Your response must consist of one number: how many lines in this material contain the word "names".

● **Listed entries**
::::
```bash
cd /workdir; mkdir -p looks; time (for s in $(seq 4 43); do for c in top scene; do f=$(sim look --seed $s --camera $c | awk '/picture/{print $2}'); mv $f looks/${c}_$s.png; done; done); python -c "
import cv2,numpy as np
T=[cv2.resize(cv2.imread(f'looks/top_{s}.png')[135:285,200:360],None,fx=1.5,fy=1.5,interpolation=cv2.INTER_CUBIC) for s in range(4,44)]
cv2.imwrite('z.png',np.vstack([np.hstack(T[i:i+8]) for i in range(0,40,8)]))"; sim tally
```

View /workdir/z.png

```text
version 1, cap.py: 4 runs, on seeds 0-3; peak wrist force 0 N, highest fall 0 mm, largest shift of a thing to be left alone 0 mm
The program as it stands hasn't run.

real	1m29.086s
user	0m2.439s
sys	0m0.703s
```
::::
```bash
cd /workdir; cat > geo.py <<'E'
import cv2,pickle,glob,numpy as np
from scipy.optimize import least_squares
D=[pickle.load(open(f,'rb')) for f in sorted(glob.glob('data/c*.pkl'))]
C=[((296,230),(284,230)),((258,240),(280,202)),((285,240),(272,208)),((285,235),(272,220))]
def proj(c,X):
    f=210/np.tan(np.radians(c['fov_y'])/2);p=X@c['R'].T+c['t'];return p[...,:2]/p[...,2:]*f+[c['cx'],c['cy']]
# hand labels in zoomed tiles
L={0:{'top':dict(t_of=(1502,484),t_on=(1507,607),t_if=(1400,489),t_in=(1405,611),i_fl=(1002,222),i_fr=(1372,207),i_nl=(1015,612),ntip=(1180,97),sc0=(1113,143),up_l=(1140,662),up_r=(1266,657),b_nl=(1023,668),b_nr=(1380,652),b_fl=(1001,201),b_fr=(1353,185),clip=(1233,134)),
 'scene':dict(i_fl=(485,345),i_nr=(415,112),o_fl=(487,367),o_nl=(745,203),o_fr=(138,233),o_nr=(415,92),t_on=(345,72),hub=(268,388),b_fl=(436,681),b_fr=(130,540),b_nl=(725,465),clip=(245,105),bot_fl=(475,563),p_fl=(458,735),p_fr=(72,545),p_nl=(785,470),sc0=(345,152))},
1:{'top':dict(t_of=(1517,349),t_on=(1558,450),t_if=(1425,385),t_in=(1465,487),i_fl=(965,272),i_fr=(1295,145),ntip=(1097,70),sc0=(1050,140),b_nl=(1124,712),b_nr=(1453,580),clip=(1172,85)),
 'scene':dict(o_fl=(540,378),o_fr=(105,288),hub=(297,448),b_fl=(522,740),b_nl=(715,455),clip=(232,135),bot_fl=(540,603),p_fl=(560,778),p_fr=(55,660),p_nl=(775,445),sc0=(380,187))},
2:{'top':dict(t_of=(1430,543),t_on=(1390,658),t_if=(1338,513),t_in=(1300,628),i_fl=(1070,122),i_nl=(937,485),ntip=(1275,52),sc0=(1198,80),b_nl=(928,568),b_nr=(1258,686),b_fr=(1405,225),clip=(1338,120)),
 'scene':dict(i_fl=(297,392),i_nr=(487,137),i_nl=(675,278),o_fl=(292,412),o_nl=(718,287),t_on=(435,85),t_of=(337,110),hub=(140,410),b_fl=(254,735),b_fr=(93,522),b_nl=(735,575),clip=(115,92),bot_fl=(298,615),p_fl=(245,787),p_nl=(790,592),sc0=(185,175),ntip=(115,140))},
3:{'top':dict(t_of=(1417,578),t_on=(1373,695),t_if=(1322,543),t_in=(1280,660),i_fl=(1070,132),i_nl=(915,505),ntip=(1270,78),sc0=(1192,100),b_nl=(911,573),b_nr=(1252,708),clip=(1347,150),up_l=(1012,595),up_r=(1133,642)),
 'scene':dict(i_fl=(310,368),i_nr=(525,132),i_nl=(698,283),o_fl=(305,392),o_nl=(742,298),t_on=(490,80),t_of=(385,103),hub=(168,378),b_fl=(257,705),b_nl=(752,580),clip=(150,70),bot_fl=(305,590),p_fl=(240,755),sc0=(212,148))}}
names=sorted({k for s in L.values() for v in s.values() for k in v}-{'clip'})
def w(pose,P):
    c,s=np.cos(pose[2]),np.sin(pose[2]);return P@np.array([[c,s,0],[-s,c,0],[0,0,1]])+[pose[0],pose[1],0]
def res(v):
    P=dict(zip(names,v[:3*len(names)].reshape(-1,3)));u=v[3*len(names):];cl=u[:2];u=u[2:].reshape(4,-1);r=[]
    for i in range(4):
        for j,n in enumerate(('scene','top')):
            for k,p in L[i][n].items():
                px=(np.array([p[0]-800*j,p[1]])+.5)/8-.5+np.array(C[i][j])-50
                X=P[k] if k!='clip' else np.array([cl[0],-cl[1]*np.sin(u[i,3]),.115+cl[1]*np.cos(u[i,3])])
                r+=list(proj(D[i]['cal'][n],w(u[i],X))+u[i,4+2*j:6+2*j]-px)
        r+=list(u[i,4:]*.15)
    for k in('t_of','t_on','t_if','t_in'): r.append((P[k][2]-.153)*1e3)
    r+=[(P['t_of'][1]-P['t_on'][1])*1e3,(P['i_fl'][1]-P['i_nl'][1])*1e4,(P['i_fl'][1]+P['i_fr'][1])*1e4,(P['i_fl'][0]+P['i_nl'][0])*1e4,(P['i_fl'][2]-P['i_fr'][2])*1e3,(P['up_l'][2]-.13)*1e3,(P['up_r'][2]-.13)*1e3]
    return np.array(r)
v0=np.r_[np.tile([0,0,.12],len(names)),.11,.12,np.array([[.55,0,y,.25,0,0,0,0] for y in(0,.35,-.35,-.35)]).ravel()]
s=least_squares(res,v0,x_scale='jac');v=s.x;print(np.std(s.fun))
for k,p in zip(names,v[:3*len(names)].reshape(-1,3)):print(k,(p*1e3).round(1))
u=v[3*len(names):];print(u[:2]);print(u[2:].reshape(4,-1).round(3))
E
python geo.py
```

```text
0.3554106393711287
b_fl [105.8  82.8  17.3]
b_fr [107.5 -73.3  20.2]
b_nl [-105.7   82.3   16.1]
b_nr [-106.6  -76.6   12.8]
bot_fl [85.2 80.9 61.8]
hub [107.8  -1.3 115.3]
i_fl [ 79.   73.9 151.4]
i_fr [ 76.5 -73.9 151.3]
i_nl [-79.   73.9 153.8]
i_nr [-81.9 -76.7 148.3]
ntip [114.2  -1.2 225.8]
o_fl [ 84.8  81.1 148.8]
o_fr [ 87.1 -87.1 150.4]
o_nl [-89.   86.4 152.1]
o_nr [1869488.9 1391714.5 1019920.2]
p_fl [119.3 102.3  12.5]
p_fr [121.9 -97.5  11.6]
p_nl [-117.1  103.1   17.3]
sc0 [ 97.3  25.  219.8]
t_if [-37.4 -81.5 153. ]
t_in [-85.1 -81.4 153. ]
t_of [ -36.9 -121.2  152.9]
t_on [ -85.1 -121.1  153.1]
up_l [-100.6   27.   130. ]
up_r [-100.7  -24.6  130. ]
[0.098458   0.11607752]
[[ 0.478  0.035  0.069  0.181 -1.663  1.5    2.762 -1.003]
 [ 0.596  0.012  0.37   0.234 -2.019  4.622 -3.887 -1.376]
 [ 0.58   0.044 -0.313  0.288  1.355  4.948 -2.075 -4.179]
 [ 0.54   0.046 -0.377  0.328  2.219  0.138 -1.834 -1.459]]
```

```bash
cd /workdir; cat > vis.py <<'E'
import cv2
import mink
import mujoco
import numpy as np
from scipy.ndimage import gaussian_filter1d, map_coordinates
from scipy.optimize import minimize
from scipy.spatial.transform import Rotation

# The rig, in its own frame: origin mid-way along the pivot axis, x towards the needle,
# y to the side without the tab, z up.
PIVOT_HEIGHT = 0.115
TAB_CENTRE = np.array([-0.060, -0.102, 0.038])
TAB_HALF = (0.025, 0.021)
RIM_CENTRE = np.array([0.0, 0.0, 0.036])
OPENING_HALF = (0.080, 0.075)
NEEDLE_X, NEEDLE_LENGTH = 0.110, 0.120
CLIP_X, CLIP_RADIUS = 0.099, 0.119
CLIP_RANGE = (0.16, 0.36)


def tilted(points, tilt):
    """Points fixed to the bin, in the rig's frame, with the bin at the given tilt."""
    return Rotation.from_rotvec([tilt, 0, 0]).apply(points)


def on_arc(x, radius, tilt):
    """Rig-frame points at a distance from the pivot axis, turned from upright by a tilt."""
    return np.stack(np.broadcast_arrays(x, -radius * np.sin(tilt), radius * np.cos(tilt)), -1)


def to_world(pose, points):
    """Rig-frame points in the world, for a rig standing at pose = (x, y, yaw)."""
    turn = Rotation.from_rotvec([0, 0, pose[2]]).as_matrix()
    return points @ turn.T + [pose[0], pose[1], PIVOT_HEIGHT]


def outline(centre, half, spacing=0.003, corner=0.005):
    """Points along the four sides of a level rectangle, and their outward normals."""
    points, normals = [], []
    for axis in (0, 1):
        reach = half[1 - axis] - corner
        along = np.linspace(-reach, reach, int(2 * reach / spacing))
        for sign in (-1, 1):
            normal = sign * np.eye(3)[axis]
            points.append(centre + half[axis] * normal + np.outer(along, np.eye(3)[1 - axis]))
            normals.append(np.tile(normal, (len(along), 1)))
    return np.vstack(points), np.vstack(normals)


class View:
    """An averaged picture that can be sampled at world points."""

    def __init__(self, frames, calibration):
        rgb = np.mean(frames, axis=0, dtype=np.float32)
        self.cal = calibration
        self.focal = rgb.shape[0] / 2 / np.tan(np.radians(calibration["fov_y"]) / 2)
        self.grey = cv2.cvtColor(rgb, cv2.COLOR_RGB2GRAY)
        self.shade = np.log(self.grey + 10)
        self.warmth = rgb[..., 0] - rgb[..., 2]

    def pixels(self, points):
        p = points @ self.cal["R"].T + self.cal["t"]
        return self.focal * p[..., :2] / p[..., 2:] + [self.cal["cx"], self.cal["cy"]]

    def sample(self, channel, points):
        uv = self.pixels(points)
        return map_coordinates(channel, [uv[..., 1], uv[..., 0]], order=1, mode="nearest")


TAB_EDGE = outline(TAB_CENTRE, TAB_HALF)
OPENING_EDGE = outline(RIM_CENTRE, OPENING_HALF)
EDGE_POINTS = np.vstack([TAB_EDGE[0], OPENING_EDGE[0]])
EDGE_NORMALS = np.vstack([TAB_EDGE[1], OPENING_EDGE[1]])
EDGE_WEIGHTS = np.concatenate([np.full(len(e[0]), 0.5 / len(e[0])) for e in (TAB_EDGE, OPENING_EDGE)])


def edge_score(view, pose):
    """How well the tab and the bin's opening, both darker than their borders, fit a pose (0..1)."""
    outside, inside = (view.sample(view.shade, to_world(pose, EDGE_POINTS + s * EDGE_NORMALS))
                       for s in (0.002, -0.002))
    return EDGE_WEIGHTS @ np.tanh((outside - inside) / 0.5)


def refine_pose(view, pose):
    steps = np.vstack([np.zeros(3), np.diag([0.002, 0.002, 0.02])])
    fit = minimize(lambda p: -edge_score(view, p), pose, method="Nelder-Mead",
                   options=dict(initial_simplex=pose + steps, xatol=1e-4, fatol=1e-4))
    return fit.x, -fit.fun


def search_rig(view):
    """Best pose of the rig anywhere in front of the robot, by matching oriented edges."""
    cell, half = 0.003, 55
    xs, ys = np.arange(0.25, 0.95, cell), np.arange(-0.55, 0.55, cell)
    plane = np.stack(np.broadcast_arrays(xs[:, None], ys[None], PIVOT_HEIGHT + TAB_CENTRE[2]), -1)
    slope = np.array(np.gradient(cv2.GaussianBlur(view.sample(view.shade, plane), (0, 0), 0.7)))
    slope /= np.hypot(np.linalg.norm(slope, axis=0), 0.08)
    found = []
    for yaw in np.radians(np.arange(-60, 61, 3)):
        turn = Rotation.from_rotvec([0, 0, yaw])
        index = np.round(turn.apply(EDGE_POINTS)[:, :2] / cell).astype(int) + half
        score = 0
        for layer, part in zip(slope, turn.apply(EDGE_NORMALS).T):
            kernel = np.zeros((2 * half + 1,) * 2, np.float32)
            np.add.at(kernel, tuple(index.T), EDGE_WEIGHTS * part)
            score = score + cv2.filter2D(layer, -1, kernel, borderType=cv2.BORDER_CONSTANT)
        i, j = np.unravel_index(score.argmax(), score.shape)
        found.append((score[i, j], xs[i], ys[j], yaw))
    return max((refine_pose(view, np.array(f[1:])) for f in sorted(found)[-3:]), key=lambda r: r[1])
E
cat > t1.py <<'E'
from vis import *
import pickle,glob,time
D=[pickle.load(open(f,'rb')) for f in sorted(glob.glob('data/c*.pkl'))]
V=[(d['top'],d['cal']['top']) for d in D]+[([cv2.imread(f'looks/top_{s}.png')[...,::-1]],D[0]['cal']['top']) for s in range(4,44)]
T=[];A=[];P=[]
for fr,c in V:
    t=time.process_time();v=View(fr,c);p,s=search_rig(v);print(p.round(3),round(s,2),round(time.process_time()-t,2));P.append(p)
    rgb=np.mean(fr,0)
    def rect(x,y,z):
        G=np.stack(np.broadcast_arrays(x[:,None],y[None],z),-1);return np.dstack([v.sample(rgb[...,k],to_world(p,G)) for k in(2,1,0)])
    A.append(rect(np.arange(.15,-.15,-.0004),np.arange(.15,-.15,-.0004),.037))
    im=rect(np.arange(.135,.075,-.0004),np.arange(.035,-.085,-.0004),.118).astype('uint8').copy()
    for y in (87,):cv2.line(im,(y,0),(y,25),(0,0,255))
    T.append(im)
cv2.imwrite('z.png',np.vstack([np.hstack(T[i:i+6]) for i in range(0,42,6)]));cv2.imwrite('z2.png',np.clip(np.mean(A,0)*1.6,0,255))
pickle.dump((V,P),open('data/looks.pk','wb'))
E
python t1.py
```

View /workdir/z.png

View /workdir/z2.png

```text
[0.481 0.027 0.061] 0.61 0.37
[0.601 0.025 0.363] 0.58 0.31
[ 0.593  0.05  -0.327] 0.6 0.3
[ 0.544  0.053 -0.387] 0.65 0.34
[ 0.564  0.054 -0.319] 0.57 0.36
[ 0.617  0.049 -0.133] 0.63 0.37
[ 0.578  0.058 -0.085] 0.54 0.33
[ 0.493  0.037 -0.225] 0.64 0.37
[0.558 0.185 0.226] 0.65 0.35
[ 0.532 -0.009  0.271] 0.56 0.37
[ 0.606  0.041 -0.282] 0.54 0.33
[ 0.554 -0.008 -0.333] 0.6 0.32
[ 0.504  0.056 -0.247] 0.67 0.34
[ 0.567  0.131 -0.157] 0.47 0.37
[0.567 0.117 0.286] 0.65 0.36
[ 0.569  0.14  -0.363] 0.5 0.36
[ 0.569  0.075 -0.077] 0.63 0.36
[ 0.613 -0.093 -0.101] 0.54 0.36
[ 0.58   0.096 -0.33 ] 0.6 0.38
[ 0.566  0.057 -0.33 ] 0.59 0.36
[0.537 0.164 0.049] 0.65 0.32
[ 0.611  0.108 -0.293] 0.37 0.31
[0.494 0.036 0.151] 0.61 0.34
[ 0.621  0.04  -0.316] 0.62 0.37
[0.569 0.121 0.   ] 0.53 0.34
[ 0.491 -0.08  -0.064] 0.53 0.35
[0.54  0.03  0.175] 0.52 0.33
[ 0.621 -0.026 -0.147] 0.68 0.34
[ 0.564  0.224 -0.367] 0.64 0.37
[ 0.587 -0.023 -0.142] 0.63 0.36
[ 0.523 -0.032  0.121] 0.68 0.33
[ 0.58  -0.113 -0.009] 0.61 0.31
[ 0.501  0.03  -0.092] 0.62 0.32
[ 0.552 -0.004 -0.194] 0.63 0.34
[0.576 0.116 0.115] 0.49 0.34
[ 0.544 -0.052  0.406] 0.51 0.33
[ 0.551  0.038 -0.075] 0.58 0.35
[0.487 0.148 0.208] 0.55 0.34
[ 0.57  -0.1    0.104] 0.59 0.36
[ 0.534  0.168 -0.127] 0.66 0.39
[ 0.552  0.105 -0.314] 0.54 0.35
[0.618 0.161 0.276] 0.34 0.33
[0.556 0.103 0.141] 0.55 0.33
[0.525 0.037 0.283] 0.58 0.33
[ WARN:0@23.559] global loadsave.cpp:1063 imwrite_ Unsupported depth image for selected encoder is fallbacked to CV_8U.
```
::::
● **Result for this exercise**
5